Cannabis has long been considered to be one of the easiest ways to gain revenue for statewide projects. With all of the legalization occurring around the U.S. and internationally, it seems as though the popularization of cannabis is massively under effect. Michigan and New Jersey recently became the latest states to legalize the use of recreational cannabis which yet again, sets an example for the millions in tax revenues that can come with legalizing the substance.

Michigan as of November 6th, decided to legalize the use of recreational cannabis with more than 55% voting in favor of the substance. Taking place on December 6th, adults aged 21 or over will be able to walk into a dispensary and purchase cannabis at will.

In terms of New Jersey, the state recently passed a bill that would allow the use of recreational cannabis statewide. The bill still needs to be approved by the full legislature in the state as well as the Governor who is in full support of its passing. New Jersey, if the law is passed, will become the 11th state in addition to Washington D.C., to legalize the use of cannabis.

Recreational marijuana sales throughout Michigan are slated to bring in as much as $89 million in tax revenue during the fiscal year. 70% of that revenue will go to schools as well as repairing various infrastructure projects around the state with 30 percent going to municipalities with marijuana businesses domestically.

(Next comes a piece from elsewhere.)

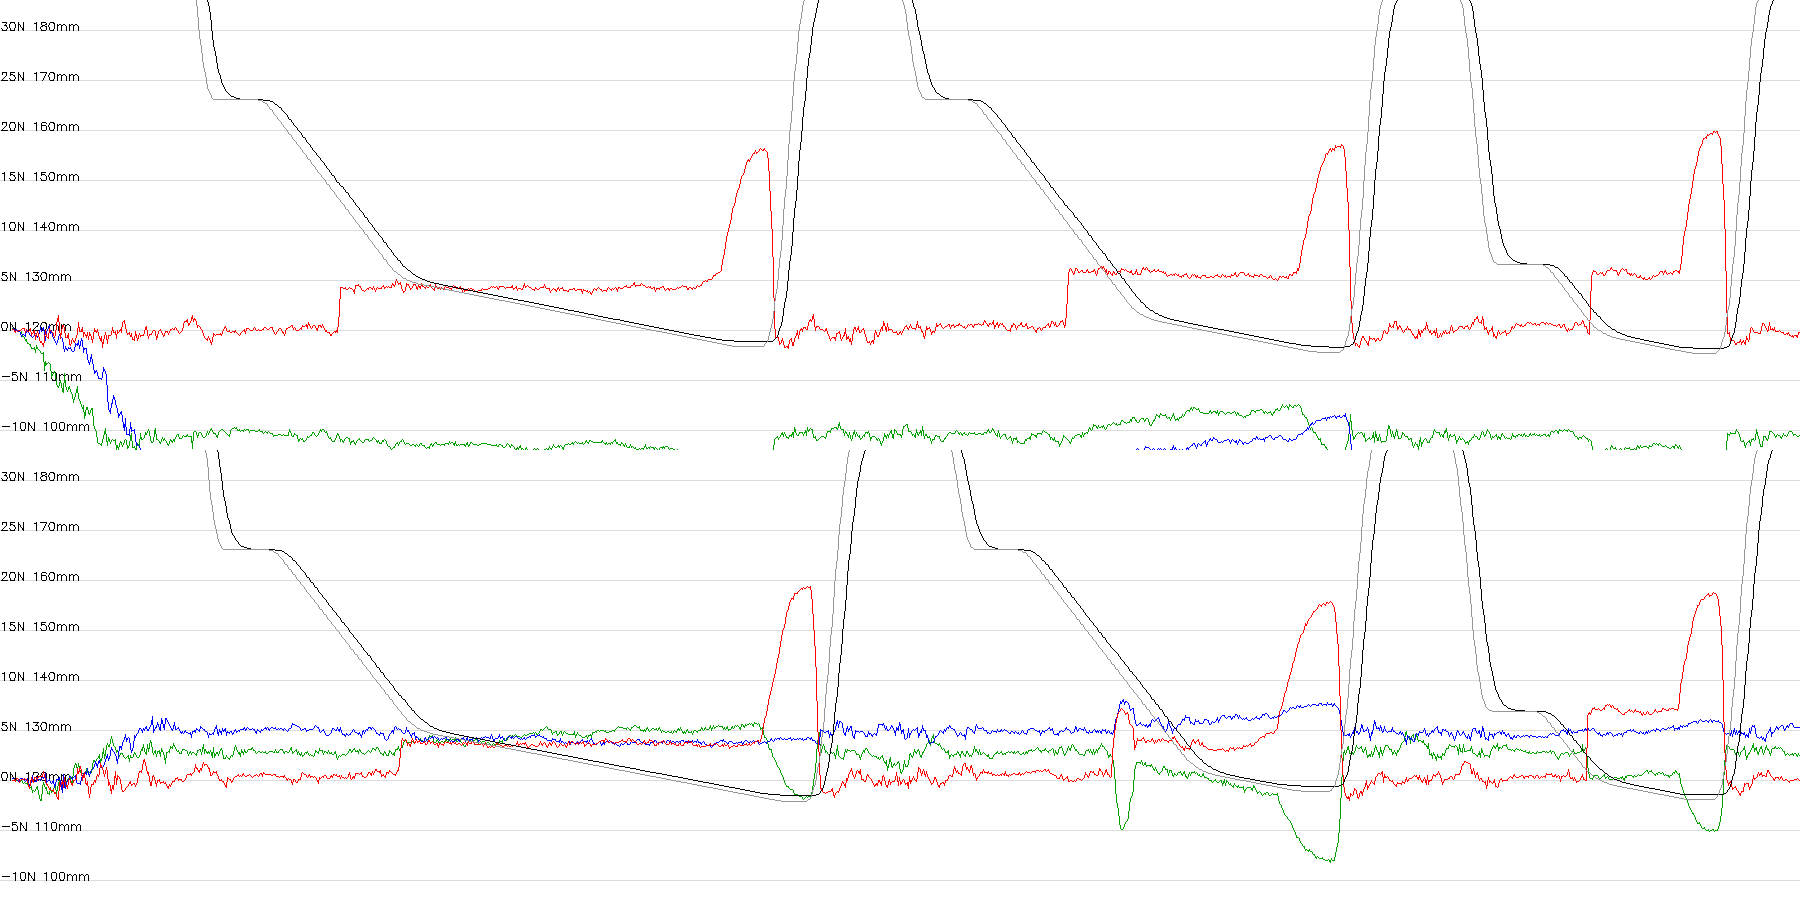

New Jersey, on the other hand, will be able to rake in as much as $60 million before June of next year.

The two states have shown that they will have some of the lowest tax rates for cannabis throughout the whole of the U.S., which begs the question as to how high taxes for weed needs to be. In Michigan, sales tax will be 10% in addition to the 6% sales tax that already abounds. New Jersey will have a 12% sales tax with municipalities having the option to have as much as 2% more if they so choose.

These numbers may seem large to those unfamiliar with the industry but we have to take into consideration other states that have legal cannabis. Washington and Colorado both have between 30-37% taxes when combined which show the massive decrease for the new states working to legalize cannabis’ use.

The governor of New Jersey, stated that he would like to see as much as 25% tax on recreational cannabis which could mean as much as $300 million for the state in the long term. Others, however, are pushing for the lowered amount of 12% tax that is shown on the current bill. Senate President Steve Sweeney stated that “I believe this is a reasonable and responsible rate that is fair to the consumers and will generate adequate revenue to support the regulatory system.”

One of the issues with a high tax rate is that individuals may end up using the black market instead of the legally available cannabis due to a massive price increase. The hopes are that the state may stick with this lower tax rate to ensure the driving down of the black market as the industry continues to shift.